TV tuner, sound etc. -- what does this mean?
Bill Davidsen
davidsen at tmr.com
Sat Nov 28 22:50:50 UTC 2009
William Case wrote:
> Hi Michael;
>
> On Fri, 2009-07-31 at 07:54 +0200, Michael Schwendt wrote:
>> On Thu, 30 Jul 2009 21:52:00 -0400, William wrote:
>>
>>> Mplayer gives me sound from both my DVD/CD drive (which RhythmBox fails
>>> to do) and video1 for tv (which tvtime fails to do).
>> It's not accurate to say "tvtime fails", because it doesn't even try to do
>> what you think it does [apparently]. The implementation in tvtime is
>> from 2005 and can only enable an analogue audio input channel.
>
> I have understood from the first time that you told me that tvtime does
> not mix sound -- except for the simplest kind of volume control; that
> ALSA is, or should be supplying the mixing.
>
> However, from a descriptive perspective, when I launch tvtime I get no
> sound. I don't think anybody on "God's Green Earth" would misunderstand
> what I am saying.
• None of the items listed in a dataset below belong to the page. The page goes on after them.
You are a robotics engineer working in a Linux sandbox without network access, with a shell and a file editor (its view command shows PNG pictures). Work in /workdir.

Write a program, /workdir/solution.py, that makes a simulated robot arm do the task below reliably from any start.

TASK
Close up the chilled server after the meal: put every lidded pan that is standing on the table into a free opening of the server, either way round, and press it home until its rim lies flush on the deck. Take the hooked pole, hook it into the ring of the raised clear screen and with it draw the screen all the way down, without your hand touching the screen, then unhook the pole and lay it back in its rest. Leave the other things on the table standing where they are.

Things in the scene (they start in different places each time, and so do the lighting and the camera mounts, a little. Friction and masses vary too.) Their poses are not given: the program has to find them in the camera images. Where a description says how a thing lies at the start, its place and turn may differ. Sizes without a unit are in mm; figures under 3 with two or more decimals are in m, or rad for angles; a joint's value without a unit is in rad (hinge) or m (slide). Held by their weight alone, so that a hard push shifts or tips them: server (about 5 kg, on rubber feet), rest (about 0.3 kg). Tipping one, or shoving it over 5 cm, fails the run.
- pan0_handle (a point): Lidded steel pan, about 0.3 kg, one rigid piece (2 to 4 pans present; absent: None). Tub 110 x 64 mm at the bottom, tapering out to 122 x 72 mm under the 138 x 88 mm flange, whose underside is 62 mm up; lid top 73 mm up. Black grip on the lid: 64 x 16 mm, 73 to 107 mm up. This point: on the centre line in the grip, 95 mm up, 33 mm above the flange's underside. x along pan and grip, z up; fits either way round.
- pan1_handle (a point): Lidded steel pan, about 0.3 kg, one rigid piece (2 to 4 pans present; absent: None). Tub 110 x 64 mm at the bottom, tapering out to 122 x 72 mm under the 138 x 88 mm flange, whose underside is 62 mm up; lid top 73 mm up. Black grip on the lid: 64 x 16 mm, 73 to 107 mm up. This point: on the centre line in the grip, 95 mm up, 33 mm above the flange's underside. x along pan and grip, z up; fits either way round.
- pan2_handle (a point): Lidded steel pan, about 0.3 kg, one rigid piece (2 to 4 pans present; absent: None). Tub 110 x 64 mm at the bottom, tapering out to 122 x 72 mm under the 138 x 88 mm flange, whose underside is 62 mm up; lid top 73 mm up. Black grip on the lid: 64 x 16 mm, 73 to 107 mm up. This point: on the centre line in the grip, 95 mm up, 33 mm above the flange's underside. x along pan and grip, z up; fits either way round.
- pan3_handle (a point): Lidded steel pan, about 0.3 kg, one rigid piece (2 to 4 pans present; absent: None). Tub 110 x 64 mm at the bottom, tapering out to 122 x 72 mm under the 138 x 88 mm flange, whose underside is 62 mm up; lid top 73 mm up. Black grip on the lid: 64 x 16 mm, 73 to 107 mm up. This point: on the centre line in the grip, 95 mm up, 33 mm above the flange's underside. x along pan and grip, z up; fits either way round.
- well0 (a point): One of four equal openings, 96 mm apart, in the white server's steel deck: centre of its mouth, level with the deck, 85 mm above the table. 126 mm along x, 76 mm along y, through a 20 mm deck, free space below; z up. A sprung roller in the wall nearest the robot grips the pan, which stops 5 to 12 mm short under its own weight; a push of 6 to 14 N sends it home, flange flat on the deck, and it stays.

What words would you suggest I choose to express that
> meaning?
>
> Getting mplayer working as a replacement for tvtime is not the point of
> this exercise. There is something clearly wrong with some drivers that
> are related to ALSA. My system's sound chips are not terribly unique.
> The whole world is going to the PCIe bus. Having a tuner that includes
> both analogue and digital is not something that should be difficult to
> overcome. As you point out, analogue is not being used. As you have
> also pointed out, this is not about tvtime but about enabling one of the
> under lying chips or drivers.
>
Enabling some chip to do what? There is no analog sound any more, you can't
"enable" it, you would have to write your own driver.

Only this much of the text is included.